Obviously, everyone should avoid very stressful situation, but this rule is of central importance for pregnant women. It is not a secret that maternal psychological disorders have a negative impact on a fetus. According to DiPietro, "fetal programming implies that maternal and fetal factors that affect growth impart an indelible impression on adult organ function, including functioning of the brain and nervous system." (p. 71). Possible effects of the mother's distress might be both immediate (such as miscarriage) and late (after the child is born and grows up). However, this, too, happens if a mother's level of stress is too high; if the stress is moderate, the child is not going to be hurt. Interestingly, the researchers argue that if there is little stress during pregnancy, the child can also experience health problems in the future. So once again, human body needs stress, but it should not be excessive.

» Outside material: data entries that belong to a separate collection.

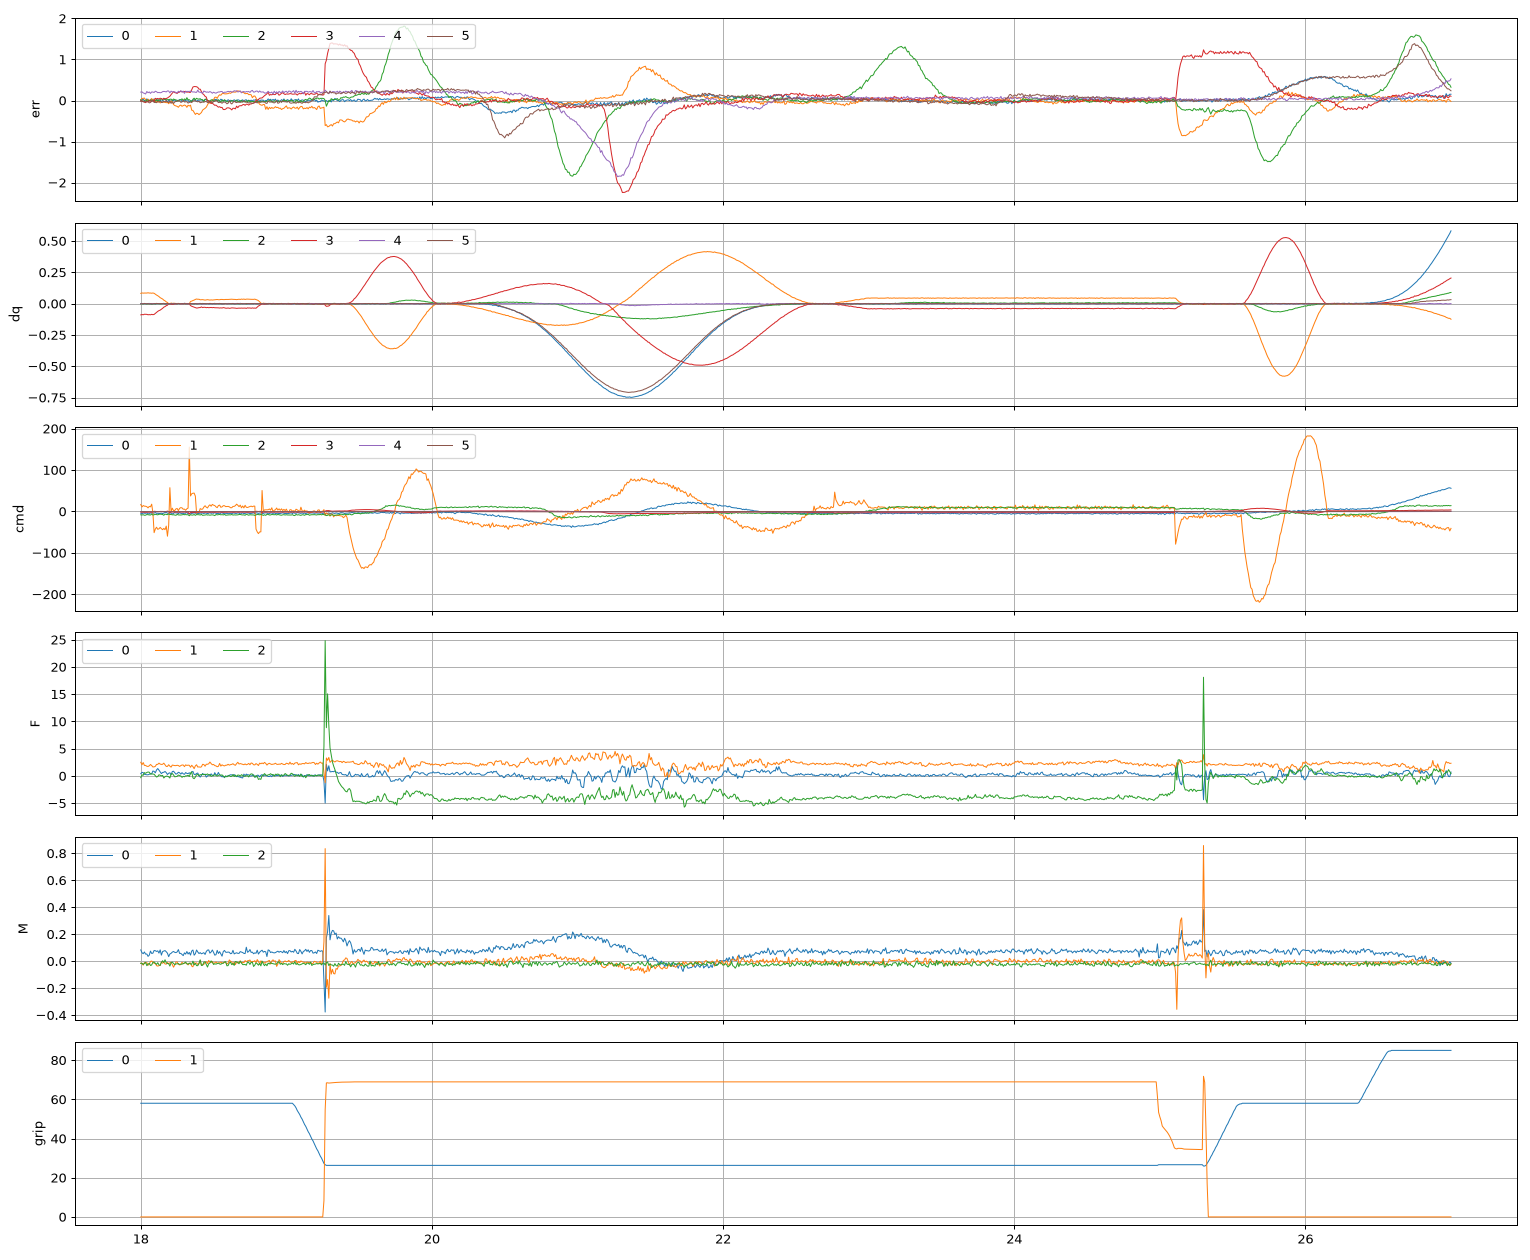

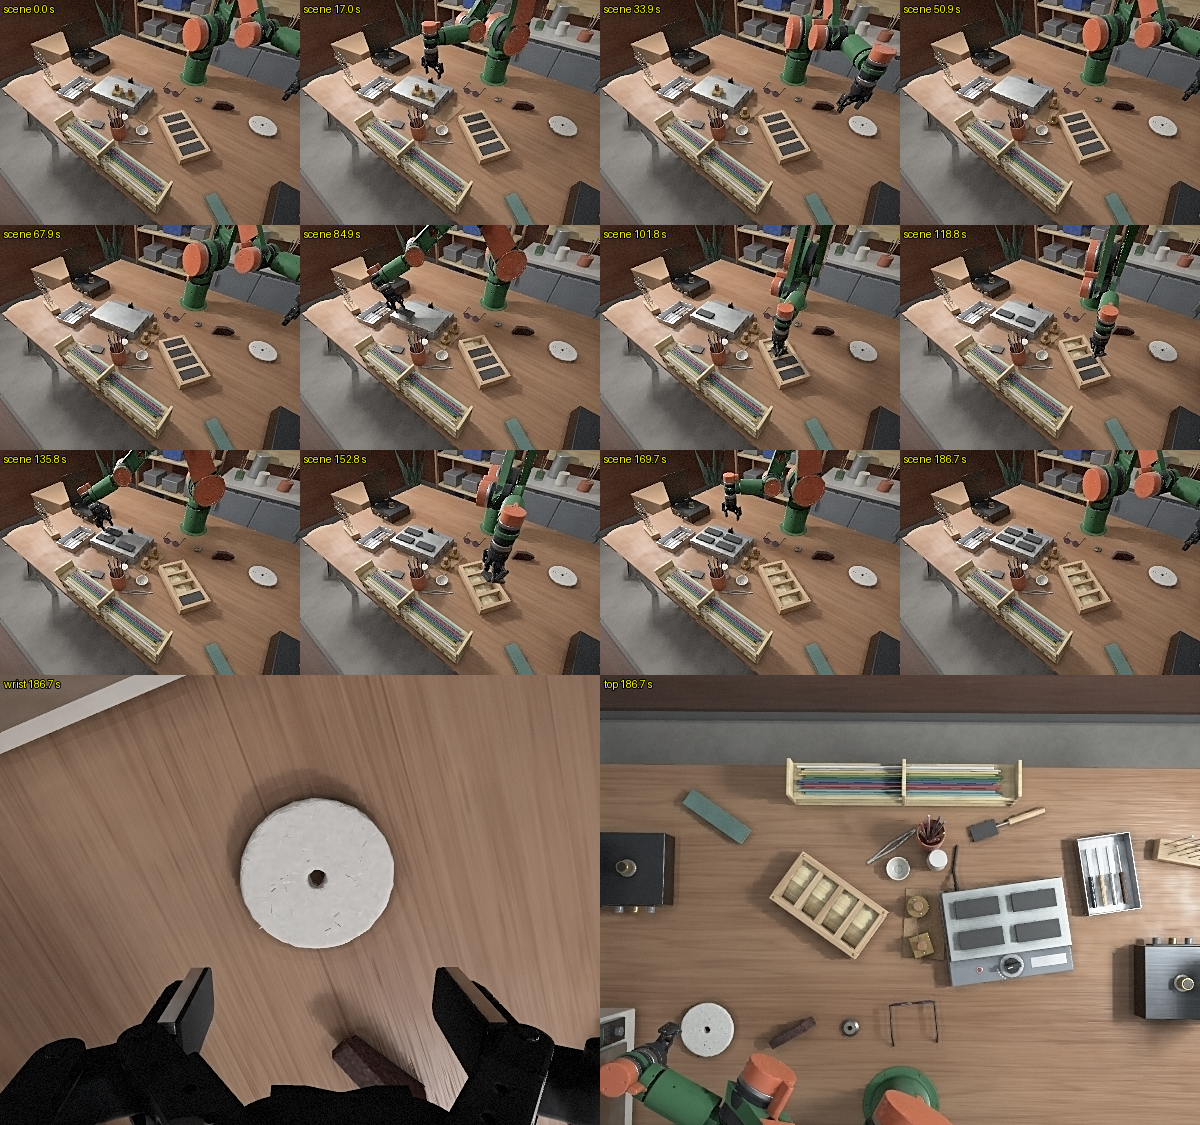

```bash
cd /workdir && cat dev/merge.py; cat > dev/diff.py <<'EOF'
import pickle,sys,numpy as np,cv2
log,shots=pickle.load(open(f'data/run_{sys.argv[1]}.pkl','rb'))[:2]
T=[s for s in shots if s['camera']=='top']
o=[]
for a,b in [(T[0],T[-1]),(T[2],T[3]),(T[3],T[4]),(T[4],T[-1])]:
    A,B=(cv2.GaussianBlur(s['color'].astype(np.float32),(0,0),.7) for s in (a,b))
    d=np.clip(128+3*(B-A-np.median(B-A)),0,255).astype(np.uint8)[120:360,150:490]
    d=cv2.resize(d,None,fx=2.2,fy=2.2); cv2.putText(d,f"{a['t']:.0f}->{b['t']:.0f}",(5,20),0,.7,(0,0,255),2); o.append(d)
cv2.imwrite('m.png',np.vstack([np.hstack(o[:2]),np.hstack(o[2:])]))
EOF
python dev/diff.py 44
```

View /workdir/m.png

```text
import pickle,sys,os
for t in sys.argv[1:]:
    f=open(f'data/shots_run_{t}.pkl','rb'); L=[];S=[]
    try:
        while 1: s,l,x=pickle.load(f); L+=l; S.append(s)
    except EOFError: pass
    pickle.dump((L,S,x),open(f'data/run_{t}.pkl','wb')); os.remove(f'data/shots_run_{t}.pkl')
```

It goes without saying that the extent to which a person is vulnerable to stress depends, first of all, on his or her character. Personality concepts play a crucial role in coping with stress. For instance, extroverts show that they are in distress (they might cry, laugh, scream, etc.), while introverts keep everything inside them, they prefer managing stress on their own. Apart from that, life experience might change a person's comprehension of stressful situation, so with time, one might become less anxious or vice versa. The extent to which someone is stressed also depends on their psychological well-being. A person may experience acute stress reaction after severe psychological traumas. This happens because a victim re-experiences the situation many times in his or her mind. The treatment of the disorders is directed at dealing with traumas which cause stress disorders. This involves recalling the traumatic situation and the feelings accompanying it, in order to help a person control the emotions.

The way people suffer from stress also depends on aging. Its symptoms also vary in different periods of a life cycle. For example, stress disorders do not last for a long time in children, but they often appear again when they become older. Anxiety disorders in young people often lead to depressions. Adults undergo stress very often, thus they experience multiple disorders. Older people often experience stress due to their medical conditions, but it can be caused by stressful life situations as well. It is not a secret that stress affects cognitive functions of the brain. Still, contrary to popular belief, stress does not hamper human memory, because it simply functions as an interference which prevents the information from entering long-term memory, but it does not do any harm to the memory per se.

Stress can be classically conditioned, which means that a conditioned stimulus is preceded by the unconditioned one (Shors). For instance, if a person who is afraid of clowns sees them after hearing a doorbell, and the situations repeats couple times, soon this person will be anxious just after hearing a doorbell. To extinguish the response, one should change one of the stimuli. One can reduce stress with the help of operant conditioning, which means that having faced a stressful situation a number of times and controlling them, a person will eventually not be hampered by stress. So, if, for instance, someone is afraid of public speaking, he or she should give a couple successful speeches to learn to manage stress.

Finally, it is important for everyone to find a way to manage stress. One can do it in groups or individually, and both ways have their advantages and disadvantages. Being alone, a person might be in distress for a longer period of time, because he or she will be concentrated on a stressful situation, while in a group of people, it is easier to distract oneself, and maybe even find another perspective to address stress. On the other hand, however, being a part of a group, a person might fail to analyze own emotions and will find a solution to a problem. In addition, one can sense other people's emotions, and if they are anxious, there is a likelihood of becoming anxious oneself.